Paper detail

One-loop masses of open-string scalar fields in String Theory

In phenomenological models with D-branes, there are in general open-string massless scalar fields, in addition to closed-string massless moduli fields corresponding to the compactification. It is interesting to focus on the fate of such scalar fields in models with broken supersymmetry, because no symmetry forbids their masses. The one-loop effect may give non-zero masses to them, and in some cases mass squared may become negative, which means the radiative gauge symmetry breaking. In this article we investigate and propose a simple method for calculating the one-loop corrections using the boundary state formalism. There are two categories of massless open-string scalar fields.

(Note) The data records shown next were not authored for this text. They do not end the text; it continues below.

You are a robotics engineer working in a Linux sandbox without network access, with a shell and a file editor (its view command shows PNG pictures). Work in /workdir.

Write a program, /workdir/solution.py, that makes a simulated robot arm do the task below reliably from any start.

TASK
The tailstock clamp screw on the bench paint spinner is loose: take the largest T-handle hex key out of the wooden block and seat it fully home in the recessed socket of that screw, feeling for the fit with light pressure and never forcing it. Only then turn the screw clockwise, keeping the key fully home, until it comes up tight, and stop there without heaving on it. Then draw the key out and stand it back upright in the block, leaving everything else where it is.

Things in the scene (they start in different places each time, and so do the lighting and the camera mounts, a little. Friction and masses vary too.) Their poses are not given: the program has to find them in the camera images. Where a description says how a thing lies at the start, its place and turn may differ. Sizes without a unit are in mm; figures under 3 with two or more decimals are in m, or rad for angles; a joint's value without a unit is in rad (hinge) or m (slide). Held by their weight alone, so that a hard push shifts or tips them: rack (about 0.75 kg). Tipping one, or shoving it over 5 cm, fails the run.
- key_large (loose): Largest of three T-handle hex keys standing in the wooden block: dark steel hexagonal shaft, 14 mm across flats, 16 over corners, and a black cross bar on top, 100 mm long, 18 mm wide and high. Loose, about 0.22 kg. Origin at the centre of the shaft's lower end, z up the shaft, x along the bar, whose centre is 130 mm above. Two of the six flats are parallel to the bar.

One consists the gauge potential fields corresponding to compactified directions, which can be understood as scalar fields in uncompactified space-time (related with Wilson line degrees of freedom). The other consists "gauge potential fields" corresponding to transverse directions of D-brane, which emerge as scalar fields in D-brane world-volume (related with brane moduli fields). The D-brane boundary states with constant backgrounds of these scalar fields are constructed, and one-loop scalar masses are calculated in the closed string picture. Explicit calculations are given in the following four concrete models: one D25-brane with a circle compactification in bosonic string theory, one D9-brane with a circle compactification in superstring theory, D3-branes at a supersymmetric C^3/Z_3 orbifold singularity, and a model of brane supersymmetry breaking with D3-branes and anti-D7-branes at a supersymmetric C^3/Z_3 orbifold singularity. We show that the sign of the mass squared has a strong correlation with the sign of the related open-string one-loop vacuum amplitude.